De acordo com as informações apuradas pelo Windows Latest, o suposto tombo de 22,45 pontos percentuais começou a ser propagado rapidamente em plataformas como o X (antigo Twitter) e por comunidades dedicadas ao Linux. Sites como o Linuxiac aproveitaram os dados — que mostravam o Linux a subir para os 4,39% e o macOS da Apple nos 16,37% — para sugerir uma migração em massa. No entanto, uma análise minuciosa aos registos revelou que os utilizadores "perdidos" não tinham mudado de plataforma; tinham apenas sido empurrados para uma categoria desconhecida.
O mistério da categoria desconhecida
A análise aprofundada dos dados da StatCounter permitiu detetar um pico anómalo numa categoria rotulada como "Unknown" (Desconhecido), que disparou repentinamente para os 21,45% do mercado global de computadores. Esta secção engloba acessos à internet onde o user agent do navegador (o código que identifica o sistema e o browser) foi modificado, está indisponível ou não pôde ser corretamente interpretado pela plataforma de estatísticas.
Isto significa que uma percentagem esmagadora destes dispositivos "desconhecidos" eram, na verdade, computadores com o Windows. A StatCounter acabou por reconhecer a falha na triagem do tráfego e retificou a informação, colocando o sistema da Microsoft nos 72%, com tendência de subida para os valores habituais de 78% à medida que os algoritmos continuam a ajustar os resultados de junho de 2026.
Um histórico de flutuações e o impacto prático
Esta não é a primeira vez que a empresa de analítica comete erros de palor na listagem de sistemas ou navegadores. Em 2025, um pico artificial colocou o antigo Windows 7 com mais de 10% de quota de mercado, quando o valor real era inferior a 1%. O indicador foi amplamente usado por influenciadores para criticar a adesão ao Windows 11, mas a própria StatCounter corrigiu o erro dias depois. Cenário idêntico ocorreu em 2024, quando uma falha semelhante indicou uma quebra massiva da Google devido à concorrência do ChatGPT.

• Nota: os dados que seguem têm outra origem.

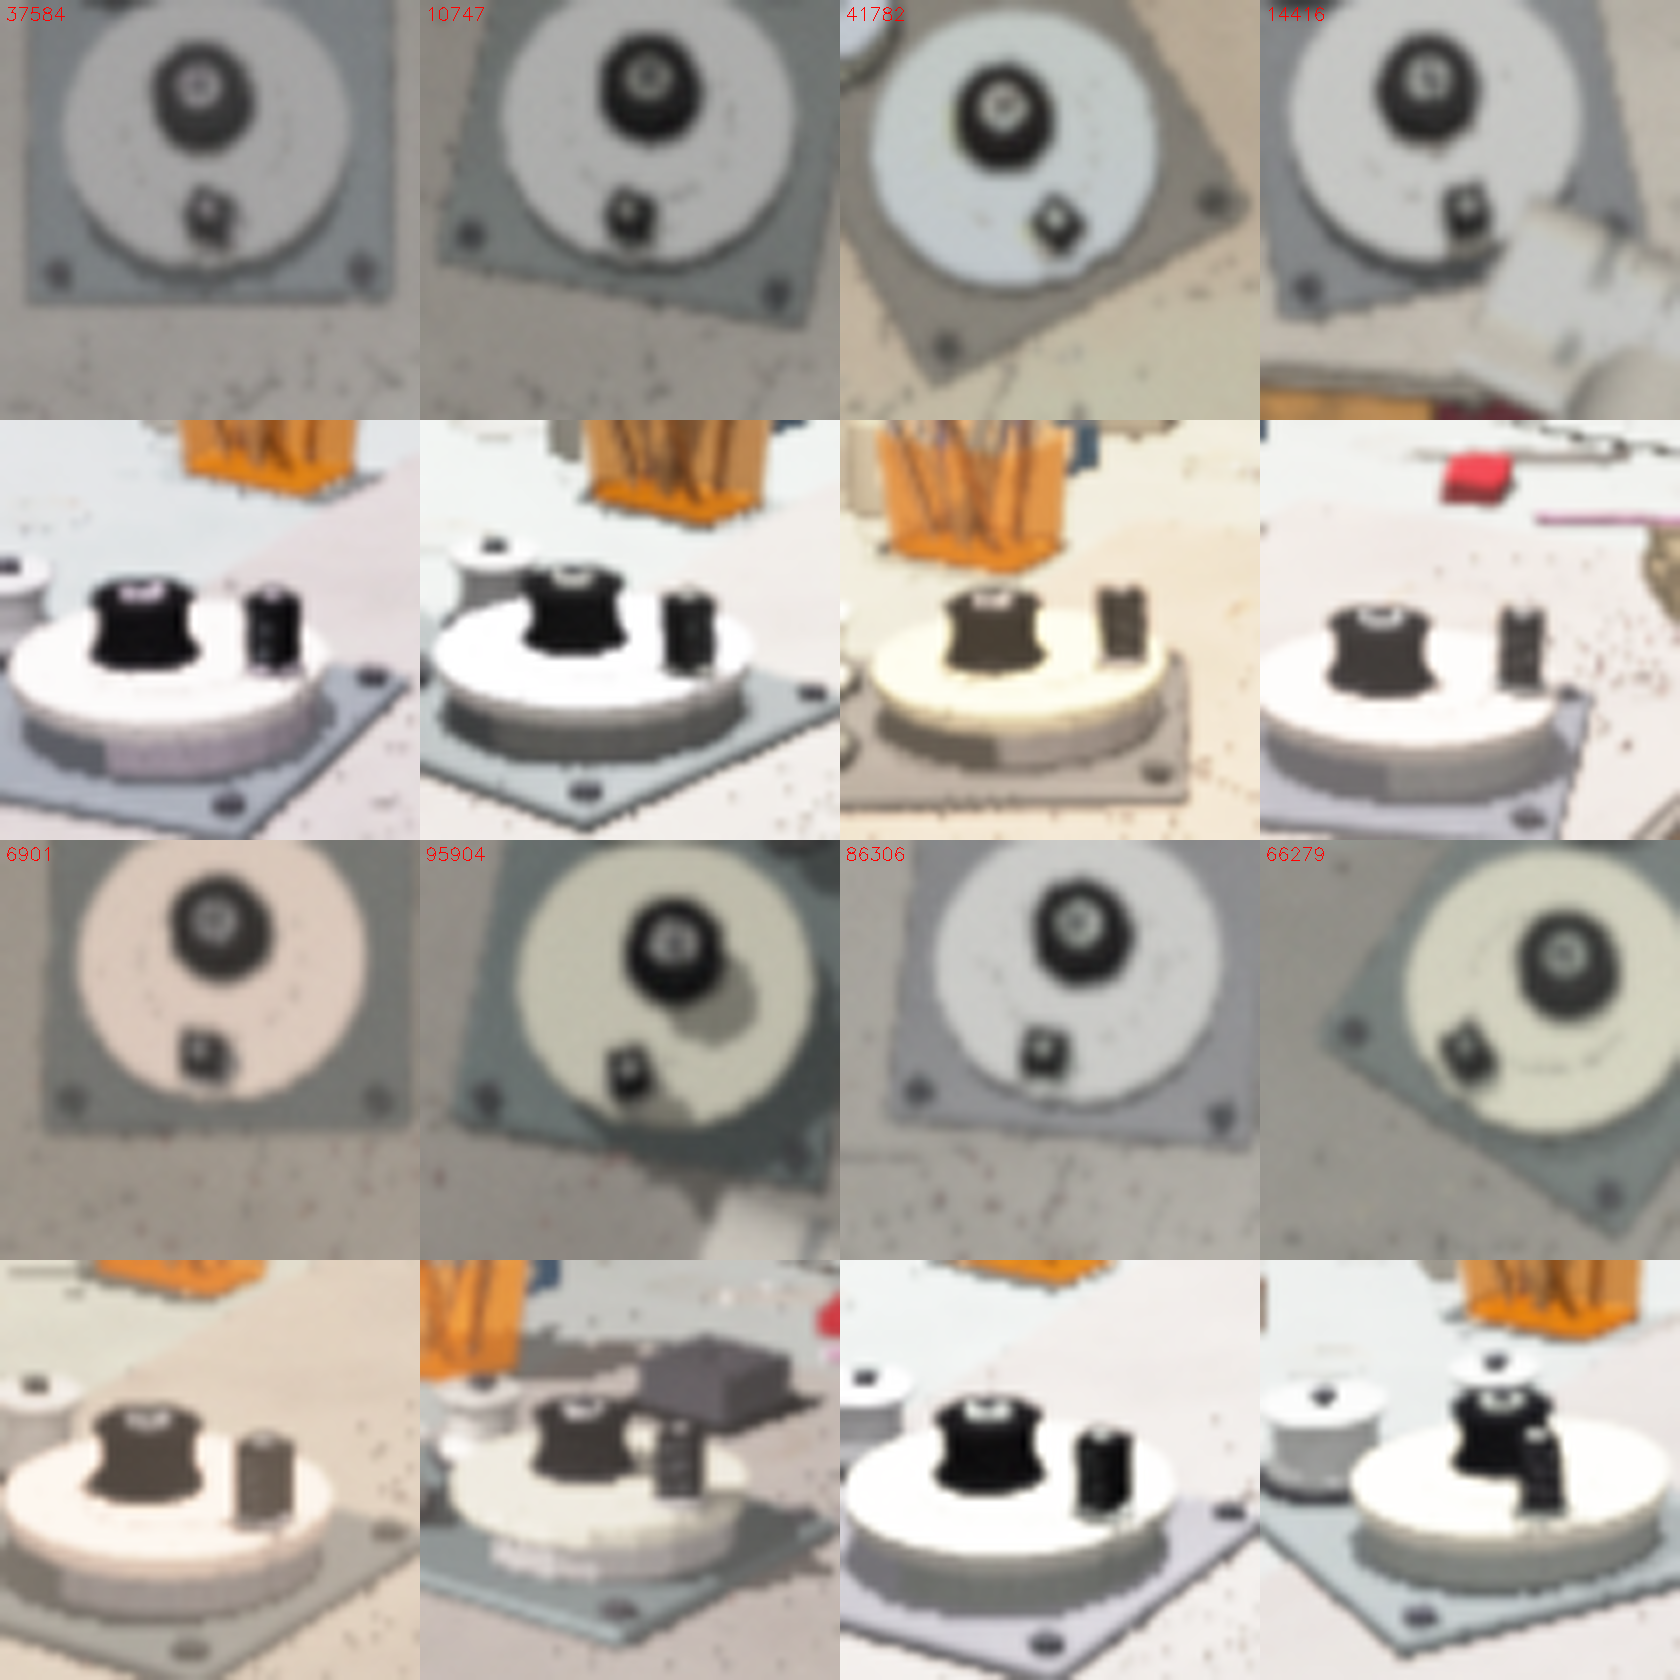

Para o utilizador comum e entusiastas em Portugal, estas oscilações servem de aviso para não interpretar as métricas da internet como verdades absolutas. A StatCounter funciona através da monitorização de mais de 1,5 milhões de websites e regista milhares de milhões de visualizações de páginas, em vez de rastrear dispositivos físicos únicos. Fatores como a atividade de bots automáticos, ferramentas de extração de dados por inteligência artificial e a pré-renderização do Google Chrome podem distorcer temporariamente as estimativas.
Apesar do ruído gerado nas redes sociais, a Microsoft mantém uma base sólida e resiliente. Recentemente, a tecnológica confirmou que o seu sistema operativo corre ativamente em 1,6 mil milhões de dispositivos em todo o mundo.